Deciding whether to retube a heat exchanger

The retubing decision weighs replacing the tube bundle of a shell-and-tube heat exchanger against repair, plugging, re-rating or full replacement, based on tube condition, performance loss and remaining shell life. It is taken when leaks, thinning or fouling have degraded the unit beyond what cleaning and plugging can sustain.

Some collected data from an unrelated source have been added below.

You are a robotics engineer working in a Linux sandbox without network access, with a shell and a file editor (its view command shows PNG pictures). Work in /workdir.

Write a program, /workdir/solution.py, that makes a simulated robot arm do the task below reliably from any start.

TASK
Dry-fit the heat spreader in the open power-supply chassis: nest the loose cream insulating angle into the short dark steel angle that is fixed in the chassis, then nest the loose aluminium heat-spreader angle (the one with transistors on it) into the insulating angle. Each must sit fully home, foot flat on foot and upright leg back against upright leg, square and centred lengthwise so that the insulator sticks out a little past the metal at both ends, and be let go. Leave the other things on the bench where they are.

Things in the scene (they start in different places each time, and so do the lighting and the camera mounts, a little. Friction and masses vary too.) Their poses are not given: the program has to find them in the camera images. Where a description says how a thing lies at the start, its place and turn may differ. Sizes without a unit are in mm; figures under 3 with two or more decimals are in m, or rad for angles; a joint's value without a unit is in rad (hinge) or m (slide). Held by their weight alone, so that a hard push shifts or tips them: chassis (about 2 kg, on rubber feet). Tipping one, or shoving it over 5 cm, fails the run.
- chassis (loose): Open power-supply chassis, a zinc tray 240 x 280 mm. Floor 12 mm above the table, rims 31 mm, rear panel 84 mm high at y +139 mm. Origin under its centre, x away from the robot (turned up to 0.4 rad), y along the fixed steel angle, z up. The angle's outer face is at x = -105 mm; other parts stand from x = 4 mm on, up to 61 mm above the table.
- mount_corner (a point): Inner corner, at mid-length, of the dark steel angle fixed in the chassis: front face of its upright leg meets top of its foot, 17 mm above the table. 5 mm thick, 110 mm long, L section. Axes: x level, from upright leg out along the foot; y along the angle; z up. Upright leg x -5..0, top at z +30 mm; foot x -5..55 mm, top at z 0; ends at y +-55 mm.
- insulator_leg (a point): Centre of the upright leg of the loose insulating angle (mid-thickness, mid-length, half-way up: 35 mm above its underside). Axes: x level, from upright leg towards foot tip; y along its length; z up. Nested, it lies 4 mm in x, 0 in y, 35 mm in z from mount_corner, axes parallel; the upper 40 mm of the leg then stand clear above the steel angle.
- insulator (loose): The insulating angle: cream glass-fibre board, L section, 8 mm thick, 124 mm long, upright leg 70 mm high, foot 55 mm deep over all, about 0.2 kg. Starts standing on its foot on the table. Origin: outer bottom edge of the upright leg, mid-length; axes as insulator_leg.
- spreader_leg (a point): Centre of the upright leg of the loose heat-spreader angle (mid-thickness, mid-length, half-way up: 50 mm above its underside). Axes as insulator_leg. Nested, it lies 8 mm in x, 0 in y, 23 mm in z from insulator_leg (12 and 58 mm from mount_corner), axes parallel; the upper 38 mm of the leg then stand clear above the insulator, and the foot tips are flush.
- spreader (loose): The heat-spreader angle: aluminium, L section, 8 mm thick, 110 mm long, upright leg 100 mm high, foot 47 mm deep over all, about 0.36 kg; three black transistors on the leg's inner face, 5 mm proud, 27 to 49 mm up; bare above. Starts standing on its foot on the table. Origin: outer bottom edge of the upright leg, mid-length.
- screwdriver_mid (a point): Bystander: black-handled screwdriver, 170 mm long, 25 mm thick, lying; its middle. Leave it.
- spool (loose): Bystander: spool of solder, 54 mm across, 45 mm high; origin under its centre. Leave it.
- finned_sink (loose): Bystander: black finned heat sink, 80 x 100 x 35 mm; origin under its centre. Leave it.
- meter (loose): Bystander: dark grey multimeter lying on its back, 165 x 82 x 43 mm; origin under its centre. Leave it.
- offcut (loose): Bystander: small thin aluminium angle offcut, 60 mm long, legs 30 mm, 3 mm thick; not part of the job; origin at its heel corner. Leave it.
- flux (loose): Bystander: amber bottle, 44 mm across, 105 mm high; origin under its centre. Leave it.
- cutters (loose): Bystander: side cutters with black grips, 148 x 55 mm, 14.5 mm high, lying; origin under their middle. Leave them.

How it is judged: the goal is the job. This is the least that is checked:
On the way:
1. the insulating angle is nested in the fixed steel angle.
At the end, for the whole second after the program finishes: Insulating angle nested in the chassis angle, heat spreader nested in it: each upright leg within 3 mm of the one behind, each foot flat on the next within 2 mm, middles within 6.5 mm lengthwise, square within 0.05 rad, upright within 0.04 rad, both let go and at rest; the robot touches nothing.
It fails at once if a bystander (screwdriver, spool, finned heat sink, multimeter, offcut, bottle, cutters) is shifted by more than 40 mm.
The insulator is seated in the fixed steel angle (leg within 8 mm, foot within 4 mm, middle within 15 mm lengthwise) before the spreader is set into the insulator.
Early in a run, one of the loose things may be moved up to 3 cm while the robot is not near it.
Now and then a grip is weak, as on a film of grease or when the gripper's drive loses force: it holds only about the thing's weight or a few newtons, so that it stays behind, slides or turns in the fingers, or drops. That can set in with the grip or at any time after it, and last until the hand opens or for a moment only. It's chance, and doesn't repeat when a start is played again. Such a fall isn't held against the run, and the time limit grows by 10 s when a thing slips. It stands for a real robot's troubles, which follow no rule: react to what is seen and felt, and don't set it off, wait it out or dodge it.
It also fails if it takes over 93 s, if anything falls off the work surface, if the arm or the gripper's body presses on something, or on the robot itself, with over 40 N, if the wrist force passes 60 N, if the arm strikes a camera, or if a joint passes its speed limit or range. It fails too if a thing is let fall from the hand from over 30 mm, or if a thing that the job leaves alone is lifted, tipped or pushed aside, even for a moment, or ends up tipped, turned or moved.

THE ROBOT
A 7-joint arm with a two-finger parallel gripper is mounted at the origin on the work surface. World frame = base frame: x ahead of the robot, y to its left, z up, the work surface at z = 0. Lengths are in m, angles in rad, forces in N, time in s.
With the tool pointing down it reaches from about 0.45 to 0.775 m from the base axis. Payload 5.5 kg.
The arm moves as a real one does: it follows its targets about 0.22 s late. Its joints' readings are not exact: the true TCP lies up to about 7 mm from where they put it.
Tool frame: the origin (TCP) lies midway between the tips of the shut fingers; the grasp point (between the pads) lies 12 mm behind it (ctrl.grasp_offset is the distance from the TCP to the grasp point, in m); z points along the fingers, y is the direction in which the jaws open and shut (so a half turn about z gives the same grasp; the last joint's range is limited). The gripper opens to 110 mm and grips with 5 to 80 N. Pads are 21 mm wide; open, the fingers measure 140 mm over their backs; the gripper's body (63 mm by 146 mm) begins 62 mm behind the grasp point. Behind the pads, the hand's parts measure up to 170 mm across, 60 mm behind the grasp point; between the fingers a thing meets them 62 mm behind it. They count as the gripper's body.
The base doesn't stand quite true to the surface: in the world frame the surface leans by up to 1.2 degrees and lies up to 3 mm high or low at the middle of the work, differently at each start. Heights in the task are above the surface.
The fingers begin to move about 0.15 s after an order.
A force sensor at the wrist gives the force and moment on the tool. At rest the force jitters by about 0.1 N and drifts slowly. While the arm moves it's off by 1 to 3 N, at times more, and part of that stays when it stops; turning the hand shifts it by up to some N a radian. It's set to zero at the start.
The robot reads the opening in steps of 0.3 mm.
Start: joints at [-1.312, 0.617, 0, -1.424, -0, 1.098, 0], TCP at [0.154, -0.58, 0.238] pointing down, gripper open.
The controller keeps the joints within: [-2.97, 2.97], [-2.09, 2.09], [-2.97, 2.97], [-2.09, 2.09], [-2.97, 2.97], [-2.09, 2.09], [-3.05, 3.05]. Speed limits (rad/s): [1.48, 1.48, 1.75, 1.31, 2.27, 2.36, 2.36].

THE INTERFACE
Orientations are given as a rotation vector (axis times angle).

1Quantify dutyloss2Inspect tubes3Assess shell life4Review failuremode5Compare lifecyclecost6Document decision
Deciding whether to retube a heat exchanger — typical sequence

What it is

Over time heat-exchanger tubes thin from corrosion and erosion, foul beyond cleaning, and leak — forcing more tubes to be plugged until duty is lost. Retubing replaces the bundle while keeping the shell and heads. The decision is an engineering and economic judgement: whether retubing restores the unit cost-effectively, or whether plugging buys enough time, or whether the shell itself is near end of life and the whole exchanger should be replaced.

Why it is done

A heat exchanger that has lost duty to fouling and plugging forces the upstream process to run harder — more steam, more cooling, lower throughput — a continuous penalty that often dwarfs the repair cost. Yet retubing a unit whose shell is corroding only delays a larger failure. Making the decision deliberately, on inspection data and lifecycle cost, avoids both the trap of patching a dying exchanger and the waste of replacing one that simply needs a new bundle.

How it is done

The unit's current performance is quantified against its clean-design duty to size the loss, and tube inspection — eddy current or similar — maps wall thinning, pitting and the number of plugged tubes. The shell, tubesheets and heads are assessed for remaining life, since these set whether retubing is worthwhile. Material and design changes are considered to address the original failure mode rather than repeat it. The options — continue plugging, retube, re-rate or replace — are then compared on total lifecycle cost including lost production, and the choice is documented.

  1. Quantify duty loss
  2. Inspect tubes
  3. Assess shell life
  4. Review failure mode
  5. Compare lifecycle cost
  6. Document decision

What to watch for

Plugging tubes one failure at a time without tracking cumulative duty loss hides the point where the exchanger no longer does its job. Retubing with the original material and design repeats whatever caused the failure. Replacing the bundle when the shell or tubesheets are themselves near end of life wastes the spend, while ignoring lost-production cost makes repair look cheaper than it really is.